Football revenues are a crucial form of support for the entire Stanford athletic program, and ticket sales make up a major portion of the income. In the highly competitive Bay Area sports entertainment market, it is hoped that renovating the aging stadium will encourage more attendance by casual fans.

Foster's ties to Stanford sports date back to his freshman year, when he was elected senior manager of the track team - a position for which 64 freshmen competed.

Foster remembers the manager experience as formative.

"I took the team on all their trips, arranged the meets, the meals and the hotels," he said. "The time went by fast and the pleasures were pretty frequent and pretty wonderful." As manager, Foster won his Stanford "Block S," an honor bestowed on varsity athletes.
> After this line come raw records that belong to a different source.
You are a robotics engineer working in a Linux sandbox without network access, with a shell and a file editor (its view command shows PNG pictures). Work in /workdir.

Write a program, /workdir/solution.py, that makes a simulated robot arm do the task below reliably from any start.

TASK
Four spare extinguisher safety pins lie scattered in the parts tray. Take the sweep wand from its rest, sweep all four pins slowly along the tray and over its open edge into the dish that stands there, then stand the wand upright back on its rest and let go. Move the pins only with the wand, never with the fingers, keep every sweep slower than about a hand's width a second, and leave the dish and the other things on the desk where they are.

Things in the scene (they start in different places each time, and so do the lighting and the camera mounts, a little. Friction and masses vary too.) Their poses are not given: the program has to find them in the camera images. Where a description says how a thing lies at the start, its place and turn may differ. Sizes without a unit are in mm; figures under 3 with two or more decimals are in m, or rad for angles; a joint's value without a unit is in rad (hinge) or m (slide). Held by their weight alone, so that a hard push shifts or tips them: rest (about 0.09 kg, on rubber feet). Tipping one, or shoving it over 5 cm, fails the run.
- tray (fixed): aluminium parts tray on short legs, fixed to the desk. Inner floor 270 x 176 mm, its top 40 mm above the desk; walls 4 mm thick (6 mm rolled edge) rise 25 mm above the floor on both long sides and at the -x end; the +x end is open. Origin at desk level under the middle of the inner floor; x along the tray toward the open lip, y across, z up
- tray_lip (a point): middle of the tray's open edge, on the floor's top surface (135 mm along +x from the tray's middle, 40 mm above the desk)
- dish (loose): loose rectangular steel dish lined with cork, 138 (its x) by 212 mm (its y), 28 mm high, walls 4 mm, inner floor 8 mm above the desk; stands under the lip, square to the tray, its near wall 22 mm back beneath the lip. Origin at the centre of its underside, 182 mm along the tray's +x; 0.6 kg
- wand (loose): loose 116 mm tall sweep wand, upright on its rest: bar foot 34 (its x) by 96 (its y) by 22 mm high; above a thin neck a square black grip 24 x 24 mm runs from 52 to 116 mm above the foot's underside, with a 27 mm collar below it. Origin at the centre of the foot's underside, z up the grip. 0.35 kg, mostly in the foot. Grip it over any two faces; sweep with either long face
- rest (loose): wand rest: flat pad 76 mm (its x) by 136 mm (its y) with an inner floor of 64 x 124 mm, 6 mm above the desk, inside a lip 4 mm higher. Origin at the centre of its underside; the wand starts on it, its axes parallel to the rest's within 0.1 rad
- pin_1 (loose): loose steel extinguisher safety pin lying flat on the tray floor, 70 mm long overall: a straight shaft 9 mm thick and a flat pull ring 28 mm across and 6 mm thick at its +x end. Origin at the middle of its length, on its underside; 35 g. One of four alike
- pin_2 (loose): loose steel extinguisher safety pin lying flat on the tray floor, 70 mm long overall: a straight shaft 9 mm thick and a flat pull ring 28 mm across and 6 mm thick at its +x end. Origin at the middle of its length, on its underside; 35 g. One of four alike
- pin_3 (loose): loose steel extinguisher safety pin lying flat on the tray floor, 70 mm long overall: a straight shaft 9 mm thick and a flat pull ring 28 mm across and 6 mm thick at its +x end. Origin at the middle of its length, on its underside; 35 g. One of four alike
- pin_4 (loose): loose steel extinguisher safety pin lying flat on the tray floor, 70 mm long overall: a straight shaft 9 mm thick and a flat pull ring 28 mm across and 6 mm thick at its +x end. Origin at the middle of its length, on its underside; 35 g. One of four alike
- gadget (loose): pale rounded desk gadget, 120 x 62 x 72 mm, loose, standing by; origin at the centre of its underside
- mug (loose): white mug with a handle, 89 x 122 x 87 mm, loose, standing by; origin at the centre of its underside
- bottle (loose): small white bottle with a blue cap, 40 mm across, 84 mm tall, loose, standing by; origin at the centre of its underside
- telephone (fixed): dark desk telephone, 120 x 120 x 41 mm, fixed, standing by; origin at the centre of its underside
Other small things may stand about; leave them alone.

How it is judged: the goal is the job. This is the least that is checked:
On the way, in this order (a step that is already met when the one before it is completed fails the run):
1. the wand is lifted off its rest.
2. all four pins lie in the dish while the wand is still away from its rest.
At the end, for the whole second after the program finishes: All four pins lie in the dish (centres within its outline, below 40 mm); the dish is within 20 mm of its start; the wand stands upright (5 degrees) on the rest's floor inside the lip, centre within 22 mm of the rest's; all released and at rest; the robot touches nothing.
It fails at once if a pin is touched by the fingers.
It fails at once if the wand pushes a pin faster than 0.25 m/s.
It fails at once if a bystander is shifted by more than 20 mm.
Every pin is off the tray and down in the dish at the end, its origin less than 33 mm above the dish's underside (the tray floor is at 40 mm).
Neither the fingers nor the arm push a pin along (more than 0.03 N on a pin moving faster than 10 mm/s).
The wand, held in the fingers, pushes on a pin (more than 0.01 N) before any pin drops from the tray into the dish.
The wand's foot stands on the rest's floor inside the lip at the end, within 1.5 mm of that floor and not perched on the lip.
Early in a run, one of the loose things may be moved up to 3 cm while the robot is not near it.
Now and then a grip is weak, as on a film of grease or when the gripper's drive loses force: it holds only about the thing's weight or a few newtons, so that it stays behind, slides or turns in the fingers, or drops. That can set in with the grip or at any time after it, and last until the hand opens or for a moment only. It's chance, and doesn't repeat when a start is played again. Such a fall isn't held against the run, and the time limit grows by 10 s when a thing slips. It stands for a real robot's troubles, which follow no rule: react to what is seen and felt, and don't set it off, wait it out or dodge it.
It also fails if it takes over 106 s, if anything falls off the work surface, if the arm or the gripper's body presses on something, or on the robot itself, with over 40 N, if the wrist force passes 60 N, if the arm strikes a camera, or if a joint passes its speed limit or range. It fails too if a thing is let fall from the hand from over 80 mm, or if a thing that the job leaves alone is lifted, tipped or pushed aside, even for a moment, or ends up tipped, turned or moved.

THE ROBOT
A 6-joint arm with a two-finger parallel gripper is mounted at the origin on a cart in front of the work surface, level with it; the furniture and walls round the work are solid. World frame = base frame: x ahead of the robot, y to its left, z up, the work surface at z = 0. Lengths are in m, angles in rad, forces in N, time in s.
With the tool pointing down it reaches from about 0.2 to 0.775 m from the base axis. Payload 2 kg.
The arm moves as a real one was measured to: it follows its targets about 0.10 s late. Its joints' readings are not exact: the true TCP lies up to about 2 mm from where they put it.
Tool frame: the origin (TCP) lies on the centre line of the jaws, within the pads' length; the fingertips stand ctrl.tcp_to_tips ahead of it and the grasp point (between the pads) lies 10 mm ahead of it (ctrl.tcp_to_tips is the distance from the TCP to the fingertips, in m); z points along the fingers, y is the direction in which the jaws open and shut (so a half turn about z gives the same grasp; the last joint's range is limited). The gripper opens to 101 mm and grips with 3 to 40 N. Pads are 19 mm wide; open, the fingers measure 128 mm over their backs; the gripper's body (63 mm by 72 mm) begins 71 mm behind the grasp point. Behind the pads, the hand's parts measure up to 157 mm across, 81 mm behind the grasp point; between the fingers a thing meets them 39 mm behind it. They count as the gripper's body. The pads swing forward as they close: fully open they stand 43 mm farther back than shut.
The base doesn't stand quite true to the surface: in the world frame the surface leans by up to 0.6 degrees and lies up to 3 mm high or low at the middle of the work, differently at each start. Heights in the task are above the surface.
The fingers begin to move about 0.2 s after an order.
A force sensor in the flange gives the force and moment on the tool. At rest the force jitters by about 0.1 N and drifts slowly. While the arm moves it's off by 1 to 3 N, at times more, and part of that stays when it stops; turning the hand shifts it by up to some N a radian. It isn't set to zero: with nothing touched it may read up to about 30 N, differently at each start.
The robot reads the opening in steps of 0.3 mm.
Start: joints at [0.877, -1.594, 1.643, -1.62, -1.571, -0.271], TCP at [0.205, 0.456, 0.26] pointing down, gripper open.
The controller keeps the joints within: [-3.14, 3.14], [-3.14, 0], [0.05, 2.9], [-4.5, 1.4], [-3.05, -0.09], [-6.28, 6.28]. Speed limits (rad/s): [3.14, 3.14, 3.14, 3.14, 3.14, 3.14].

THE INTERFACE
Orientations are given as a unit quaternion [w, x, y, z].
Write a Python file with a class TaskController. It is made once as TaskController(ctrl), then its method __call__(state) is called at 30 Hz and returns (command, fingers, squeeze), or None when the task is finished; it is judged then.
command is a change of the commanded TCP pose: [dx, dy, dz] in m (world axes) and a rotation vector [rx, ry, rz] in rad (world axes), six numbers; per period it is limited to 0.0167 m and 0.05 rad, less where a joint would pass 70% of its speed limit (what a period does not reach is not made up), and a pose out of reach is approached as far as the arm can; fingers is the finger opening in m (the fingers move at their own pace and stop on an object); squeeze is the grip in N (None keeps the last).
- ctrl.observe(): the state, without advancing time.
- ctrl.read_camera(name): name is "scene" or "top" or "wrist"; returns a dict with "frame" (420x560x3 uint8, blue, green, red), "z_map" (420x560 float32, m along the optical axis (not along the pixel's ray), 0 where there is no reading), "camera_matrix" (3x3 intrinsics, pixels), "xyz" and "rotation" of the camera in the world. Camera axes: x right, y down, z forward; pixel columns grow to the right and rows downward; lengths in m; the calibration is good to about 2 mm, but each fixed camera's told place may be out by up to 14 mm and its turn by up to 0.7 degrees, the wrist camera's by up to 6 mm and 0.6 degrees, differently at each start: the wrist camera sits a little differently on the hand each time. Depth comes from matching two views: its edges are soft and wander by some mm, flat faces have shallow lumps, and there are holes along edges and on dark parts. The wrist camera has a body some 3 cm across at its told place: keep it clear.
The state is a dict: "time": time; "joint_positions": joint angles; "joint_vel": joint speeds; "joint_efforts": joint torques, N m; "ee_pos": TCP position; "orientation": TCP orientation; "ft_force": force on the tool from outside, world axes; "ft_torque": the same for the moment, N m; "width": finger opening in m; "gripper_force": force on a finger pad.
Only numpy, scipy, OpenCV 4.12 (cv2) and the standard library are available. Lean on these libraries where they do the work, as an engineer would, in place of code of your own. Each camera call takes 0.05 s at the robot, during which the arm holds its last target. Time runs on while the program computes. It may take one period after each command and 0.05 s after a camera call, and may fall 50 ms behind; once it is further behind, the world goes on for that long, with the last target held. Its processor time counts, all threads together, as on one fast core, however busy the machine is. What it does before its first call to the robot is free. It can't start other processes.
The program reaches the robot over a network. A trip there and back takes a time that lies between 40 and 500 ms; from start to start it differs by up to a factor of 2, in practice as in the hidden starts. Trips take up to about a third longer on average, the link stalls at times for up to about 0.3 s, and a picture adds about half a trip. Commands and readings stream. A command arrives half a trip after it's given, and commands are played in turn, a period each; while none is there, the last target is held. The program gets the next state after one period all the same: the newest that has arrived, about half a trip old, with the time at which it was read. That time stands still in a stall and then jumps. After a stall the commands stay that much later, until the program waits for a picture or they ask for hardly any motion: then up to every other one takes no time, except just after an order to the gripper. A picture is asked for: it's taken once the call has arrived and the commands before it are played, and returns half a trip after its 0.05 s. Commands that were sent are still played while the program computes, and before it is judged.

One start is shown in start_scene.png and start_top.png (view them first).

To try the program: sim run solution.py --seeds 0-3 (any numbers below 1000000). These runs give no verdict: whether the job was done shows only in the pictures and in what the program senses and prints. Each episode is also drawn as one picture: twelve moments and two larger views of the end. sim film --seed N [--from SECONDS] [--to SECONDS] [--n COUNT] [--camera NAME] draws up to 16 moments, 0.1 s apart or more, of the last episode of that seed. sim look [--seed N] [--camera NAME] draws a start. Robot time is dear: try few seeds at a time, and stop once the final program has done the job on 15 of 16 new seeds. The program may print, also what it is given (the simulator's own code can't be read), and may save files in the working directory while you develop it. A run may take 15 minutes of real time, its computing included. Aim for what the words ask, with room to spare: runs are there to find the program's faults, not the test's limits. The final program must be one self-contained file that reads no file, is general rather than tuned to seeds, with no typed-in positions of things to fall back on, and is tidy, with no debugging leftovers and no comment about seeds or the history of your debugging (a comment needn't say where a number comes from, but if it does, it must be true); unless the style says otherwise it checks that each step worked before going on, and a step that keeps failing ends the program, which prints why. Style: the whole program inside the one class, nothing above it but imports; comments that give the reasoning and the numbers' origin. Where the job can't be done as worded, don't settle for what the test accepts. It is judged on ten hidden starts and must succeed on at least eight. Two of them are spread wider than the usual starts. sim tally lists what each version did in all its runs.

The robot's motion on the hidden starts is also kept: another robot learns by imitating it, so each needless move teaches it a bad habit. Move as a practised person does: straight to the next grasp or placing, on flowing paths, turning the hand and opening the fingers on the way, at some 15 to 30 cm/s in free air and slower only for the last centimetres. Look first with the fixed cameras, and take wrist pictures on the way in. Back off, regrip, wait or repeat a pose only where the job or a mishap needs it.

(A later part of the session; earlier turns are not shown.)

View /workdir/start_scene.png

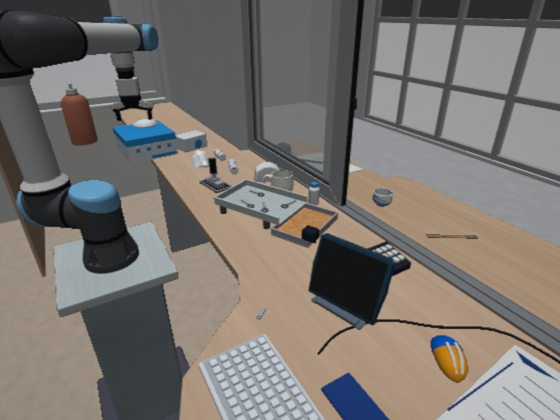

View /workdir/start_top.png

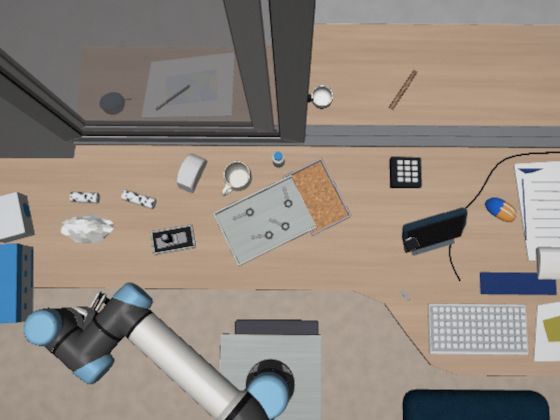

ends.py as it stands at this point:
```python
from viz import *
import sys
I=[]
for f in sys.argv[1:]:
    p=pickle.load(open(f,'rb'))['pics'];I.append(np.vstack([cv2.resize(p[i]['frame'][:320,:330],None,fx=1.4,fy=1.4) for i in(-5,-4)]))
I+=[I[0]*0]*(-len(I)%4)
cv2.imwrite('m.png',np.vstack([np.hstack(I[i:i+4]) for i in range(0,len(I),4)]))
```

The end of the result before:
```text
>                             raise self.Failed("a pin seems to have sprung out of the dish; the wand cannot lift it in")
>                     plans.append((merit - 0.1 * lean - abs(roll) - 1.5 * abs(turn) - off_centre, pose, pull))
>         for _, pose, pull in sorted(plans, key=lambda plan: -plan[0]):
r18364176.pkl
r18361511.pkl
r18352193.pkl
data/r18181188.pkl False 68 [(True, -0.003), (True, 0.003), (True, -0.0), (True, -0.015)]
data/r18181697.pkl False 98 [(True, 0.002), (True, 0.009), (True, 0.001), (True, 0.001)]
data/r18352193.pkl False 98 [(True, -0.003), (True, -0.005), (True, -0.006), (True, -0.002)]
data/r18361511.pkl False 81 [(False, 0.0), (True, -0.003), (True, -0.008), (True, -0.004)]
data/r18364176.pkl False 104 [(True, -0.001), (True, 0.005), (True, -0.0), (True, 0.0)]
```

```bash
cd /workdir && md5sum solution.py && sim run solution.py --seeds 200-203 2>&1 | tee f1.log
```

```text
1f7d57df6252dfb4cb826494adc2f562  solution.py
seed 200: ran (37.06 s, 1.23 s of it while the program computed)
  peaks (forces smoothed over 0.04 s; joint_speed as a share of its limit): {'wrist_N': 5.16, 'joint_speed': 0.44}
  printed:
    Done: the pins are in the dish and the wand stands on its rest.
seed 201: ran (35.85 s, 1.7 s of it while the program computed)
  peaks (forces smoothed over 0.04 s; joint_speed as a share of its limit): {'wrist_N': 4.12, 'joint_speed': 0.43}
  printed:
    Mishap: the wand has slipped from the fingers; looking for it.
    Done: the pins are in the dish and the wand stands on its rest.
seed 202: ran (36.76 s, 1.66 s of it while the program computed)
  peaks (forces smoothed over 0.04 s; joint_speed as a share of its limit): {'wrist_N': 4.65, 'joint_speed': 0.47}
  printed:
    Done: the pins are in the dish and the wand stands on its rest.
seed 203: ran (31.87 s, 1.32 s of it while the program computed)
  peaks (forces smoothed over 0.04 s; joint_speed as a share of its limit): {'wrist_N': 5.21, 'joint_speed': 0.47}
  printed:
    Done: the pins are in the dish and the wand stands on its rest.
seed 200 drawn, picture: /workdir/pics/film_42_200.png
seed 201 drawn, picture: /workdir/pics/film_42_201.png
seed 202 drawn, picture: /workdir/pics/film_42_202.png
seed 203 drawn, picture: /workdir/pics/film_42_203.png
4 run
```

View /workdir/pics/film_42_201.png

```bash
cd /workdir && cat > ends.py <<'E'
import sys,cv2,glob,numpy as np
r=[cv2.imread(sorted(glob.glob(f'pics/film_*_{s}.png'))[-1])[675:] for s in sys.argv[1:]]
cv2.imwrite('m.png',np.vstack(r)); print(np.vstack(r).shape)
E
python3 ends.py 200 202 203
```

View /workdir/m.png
Foster also followed football as a student, at a time when Stanford was a national power led by the legendary "Vow Boys." In a bit of lore familiar to every Stanford football fan, this group of freshmen vowed in 1933 never to lose a game to then-national champions USC. (They kept their vow.)
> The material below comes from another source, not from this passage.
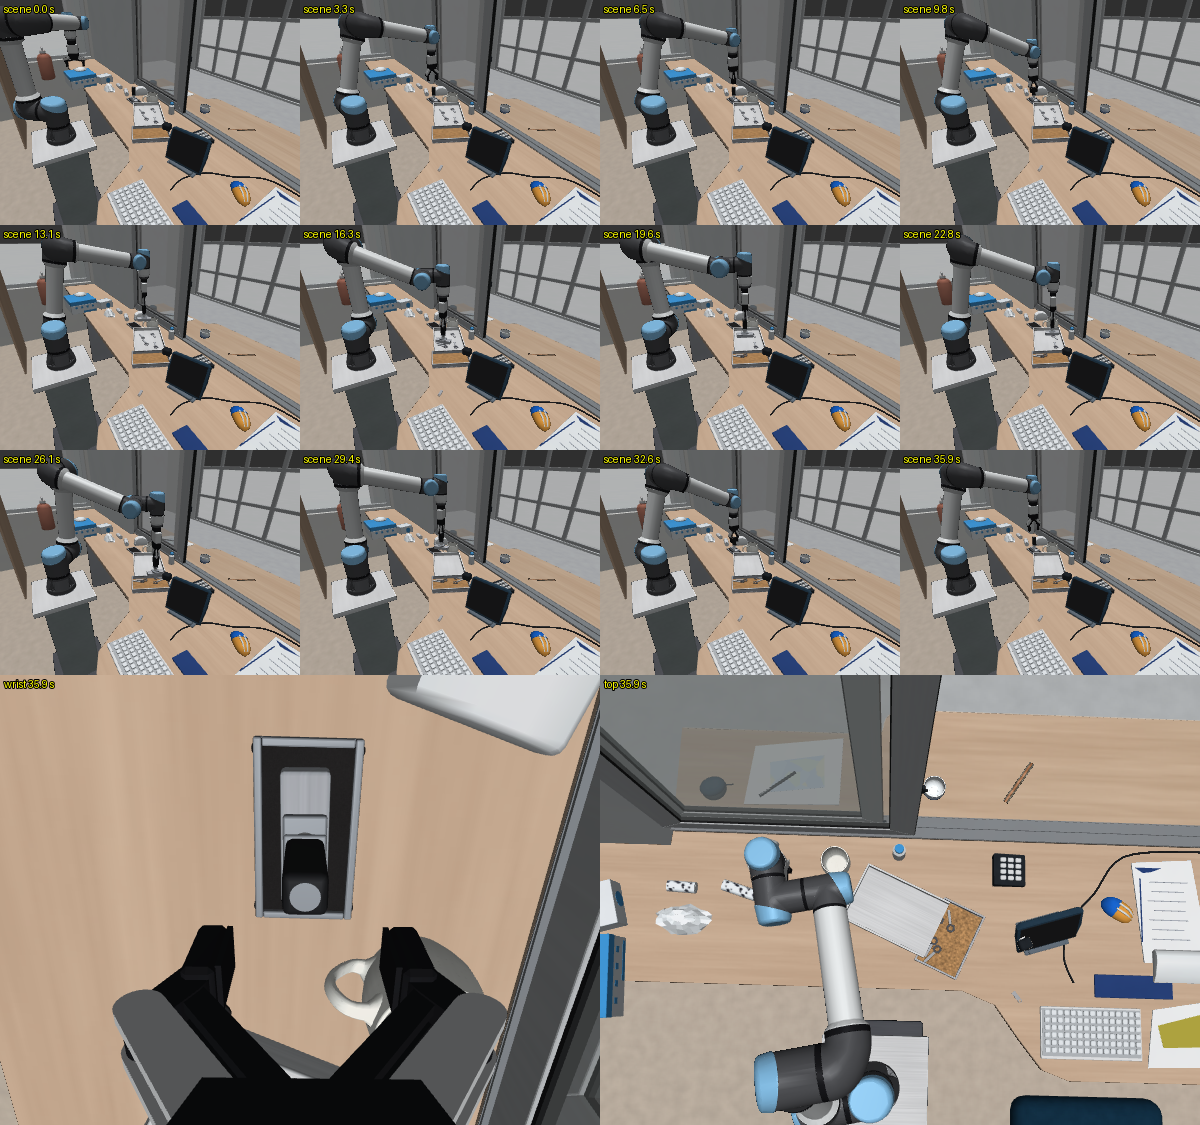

Foster founded 20th Century Industries in 1958 and helped build it into the $1.5 billion enterprise it is today. Foster also believes strongly that corporations should consider themselves public servants.

"My personal opinion is that a corporation should be an active participant in community affairs," Foster said. "We have been from day one." Foster's philanthropic involvements include the Boys and Girls Clubs of America, the United Way, the Boy Scouts, Union Rescue Mission and many others.

Jim Ukropina, a Stanford trustee from Los Angeles who has known and worked with Foster, suggests that Foster's action is meant to be instructive as well as generous - and not just for other donors. Calling Foster an "outstanding leader" in the Southern California business community, Ukropina said he believes that embedded in the gift is a message to Stanford students.

"My sense is that Lou is also trying to remind students that hard work, integrity and a little bit of luck can go a long way," Ukropina said.

Renovations on the stadium are scheduled to begin later this year and will be finished by the fall of 1995.